10.23.2012

Joggings

I moved into my fiancée’s house this last weekend. The last several months have been a whirlwind of getting my house ready for market and prepped for sale while the Man was also working to get his house ready for the market, as the plan was to sell both our homes and move into a new one. He lives in a fantastic suburban location near the city. I lived in a third-ring suburb, tickling the countryside of the west metro. We assumed my house would take longer to sell. It sold in 8 days. The bastard who bought my pretty girl house low-balled me, wanted about $6k in closing costs, and…AND…my brand new front load washer and dryer which I’m pretty sure he doesn’t even know how to use.

I know, I know. I should be grateful it sold so quickly in this market. I am. But I also wanted to walk out of there with a healthy chunk of change, so I countered twice and got what I wanted. Except the washer & dryer. That mule better take good care of them…they were the second set I had bought in a span of five years.

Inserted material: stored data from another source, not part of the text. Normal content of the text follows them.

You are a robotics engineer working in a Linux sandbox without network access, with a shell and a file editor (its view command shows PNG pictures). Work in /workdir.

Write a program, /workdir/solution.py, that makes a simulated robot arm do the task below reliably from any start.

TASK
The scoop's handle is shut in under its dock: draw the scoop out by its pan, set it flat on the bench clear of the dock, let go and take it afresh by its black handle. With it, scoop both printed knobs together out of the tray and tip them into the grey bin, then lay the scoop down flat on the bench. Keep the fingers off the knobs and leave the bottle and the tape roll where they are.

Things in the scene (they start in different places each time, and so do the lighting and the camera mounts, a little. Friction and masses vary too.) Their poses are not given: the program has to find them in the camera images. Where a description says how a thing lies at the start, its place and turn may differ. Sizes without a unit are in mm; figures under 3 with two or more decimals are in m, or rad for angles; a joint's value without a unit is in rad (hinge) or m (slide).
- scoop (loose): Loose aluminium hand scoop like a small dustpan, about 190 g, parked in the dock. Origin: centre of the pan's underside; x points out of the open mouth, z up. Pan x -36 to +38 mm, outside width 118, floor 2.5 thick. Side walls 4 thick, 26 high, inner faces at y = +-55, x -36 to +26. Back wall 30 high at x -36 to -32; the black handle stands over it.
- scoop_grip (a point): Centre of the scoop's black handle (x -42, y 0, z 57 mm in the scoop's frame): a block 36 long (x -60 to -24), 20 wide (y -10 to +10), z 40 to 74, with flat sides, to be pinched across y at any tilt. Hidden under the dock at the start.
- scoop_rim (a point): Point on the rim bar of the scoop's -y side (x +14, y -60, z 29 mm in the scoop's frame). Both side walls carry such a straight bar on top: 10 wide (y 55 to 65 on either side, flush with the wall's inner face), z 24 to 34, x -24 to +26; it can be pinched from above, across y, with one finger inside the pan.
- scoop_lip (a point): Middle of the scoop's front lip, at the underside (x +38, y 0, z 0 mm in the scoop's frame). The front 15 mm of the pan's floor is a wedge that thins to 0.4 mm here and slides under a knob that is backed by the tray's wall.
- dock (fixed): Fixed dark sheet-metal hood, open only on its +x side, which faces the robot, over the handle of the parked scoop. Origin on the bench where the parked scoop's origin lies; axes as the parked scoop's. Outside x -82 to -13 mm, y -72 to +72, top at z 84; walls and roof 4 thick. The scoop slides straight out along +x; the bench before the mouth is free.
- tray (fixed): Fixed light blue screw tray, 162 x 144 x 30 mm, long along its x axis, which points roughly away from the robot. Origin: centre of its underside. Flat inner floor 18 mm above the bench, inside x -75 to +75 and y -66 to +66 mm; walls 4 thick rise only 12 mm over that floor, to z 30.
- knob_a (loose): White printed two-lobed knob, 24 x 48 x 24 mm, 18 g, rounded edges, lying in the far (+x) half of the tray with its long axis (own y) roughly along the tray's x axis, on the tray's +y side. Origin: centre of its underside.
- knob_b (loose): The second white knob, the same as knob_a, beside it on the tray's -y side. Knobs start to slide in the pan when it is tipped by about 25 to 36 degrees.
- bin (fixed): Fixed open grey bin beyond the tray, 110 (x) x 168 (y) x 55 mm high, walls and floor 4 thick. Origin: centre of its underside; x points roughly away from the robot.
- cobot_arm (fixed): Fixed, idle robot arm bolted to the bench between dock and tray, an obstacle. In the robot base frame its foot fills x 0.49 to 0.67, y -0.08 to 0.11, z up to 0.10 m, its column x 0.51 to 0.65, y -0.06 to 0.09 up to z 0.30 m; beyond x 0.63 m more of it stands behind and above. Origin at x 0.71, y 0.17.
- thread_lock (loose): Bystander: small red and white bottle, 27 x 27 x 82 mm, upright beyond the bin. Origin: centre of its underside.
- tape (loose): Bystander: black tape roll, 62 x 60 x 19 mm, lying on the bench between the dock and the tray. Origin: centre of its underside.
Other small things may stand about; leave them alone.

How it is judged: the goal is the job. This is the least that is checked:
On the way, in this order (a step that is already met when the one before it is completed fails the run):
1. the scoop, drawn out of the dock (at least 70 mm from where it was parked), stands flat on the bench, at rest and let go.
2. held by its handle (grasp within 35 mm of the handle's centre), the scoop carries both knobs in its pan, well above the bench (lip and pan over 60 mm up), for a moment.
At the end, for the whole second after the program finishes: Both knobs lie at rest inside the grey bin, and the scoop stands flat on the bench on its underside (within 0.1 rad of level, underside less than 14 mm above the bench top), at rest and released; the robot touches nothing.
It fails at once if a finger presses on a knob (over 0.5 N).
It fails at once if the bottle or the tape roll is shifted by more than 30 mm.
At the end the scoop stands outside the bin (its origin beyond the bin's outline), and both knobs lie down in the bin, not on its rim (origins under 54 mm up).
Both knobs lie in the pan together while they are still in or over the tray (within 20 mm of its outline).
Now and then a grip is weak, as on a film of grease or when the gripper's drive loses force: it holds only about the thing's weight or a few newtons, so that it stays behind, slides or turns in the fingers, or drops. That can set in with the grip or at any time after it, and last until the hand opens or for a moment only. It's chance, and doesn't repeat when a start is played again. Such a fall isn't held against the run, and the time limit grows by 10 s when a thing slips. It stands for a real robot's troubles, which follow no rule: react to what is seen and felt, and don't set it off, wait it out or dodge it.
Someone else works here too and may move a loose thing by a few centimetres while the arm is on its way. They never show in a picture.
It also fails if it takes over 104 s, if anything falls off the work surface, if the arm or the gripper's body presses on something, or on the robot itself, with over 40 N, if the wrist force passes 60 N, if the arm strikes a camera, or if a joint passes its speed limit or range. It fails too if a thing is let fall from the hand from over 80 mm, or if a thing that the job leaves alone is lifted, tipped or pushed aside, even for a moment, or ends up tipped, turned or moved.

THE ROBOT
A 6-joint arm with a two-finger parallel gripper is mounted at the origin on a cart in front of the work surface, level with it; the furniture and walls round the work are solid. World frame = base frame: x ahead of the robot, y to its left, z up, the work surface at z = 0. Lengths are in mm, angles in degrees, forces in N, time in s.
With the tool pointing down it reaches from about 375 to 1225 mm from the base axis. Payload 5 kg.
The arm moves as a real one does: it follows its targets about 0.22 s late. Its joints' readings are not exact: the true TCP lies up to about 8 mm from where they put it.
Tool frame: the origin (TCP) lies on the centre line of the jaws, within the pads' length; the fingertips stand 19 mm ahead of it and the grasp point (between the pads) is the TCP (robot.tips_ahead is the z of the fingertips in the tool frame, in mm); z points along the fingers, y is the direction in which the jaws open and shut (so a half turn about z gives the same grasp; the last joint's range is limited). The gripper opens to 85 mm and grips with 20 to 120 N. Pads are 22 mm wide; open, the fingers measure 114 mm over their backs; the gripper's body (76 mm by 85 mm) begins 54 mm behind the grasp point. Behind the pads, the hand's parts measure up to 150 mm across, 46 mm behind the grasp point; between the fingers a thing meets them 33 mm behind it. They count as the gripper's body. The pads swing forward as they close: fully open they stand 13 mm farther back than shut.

So I now live in Suburbia. My first day I witnessed a man (?) standing on the street corner in 40-degree weather with no shirt…dancing. And today…today I saw a person out for their morning run…iPod, tennis shoes, jeans, and a dress shirt. At first I thought he was running to catch a bus for work, but no…this person was exercising. In JEANS. Nevermind the dress shirt…who the hell can jog and sweat in JEANS? Is this some sort of evil step-sister to the Jegging? JOGGINGS? I wish I had had my nifty new phone to take some video for you. If I see him again, I will definitely record that shit.

Speaking of nifty new phone…I have entered the age of the smart phone with the purchase (upgrade discounted) of an iPhone 5. Holy shit, I’m pretty sure this thing could rule the world. It’s scary. Suri knew my name before I really even knew how to use her. My first conversation with her went like this:

Me: Hi Suri

S: Hello Katherine

Me: What are you wearing?

S: Why do people keep asking me that?

Me: Because you’re hot!

S: I’m just well put together.

I’m thinkin’ I could hang with this bitch. She seems pretty cool. I have also started learning other features on my phone, like actually ANSWERING it, texting by touch-screen, and downloading podcasts of This American Life. I’m so 2012, ya’ll! All suburbany and iPhoney. Look at me now, world!

Next up? Buy myself a pair of those trendy new Joggings.

(p.s. – No, Dina…not married yet…but we did finally set a date!)

2 comments:

Marie said...

I'm starting to think its something about where you live. I have been a member of a gym or yoga club for nary the last 20 years, and I haven't had half the working-out-in-non-workout-attire sightings as you!!!! What is up with that?!

Dina said...

What's wrong with these jogging-in-clothes people?

So, now that I know that you're living in sin, I feel so much better. Thank you for that.

Make sure you keep up dated and be sure to have pictures of the wedding.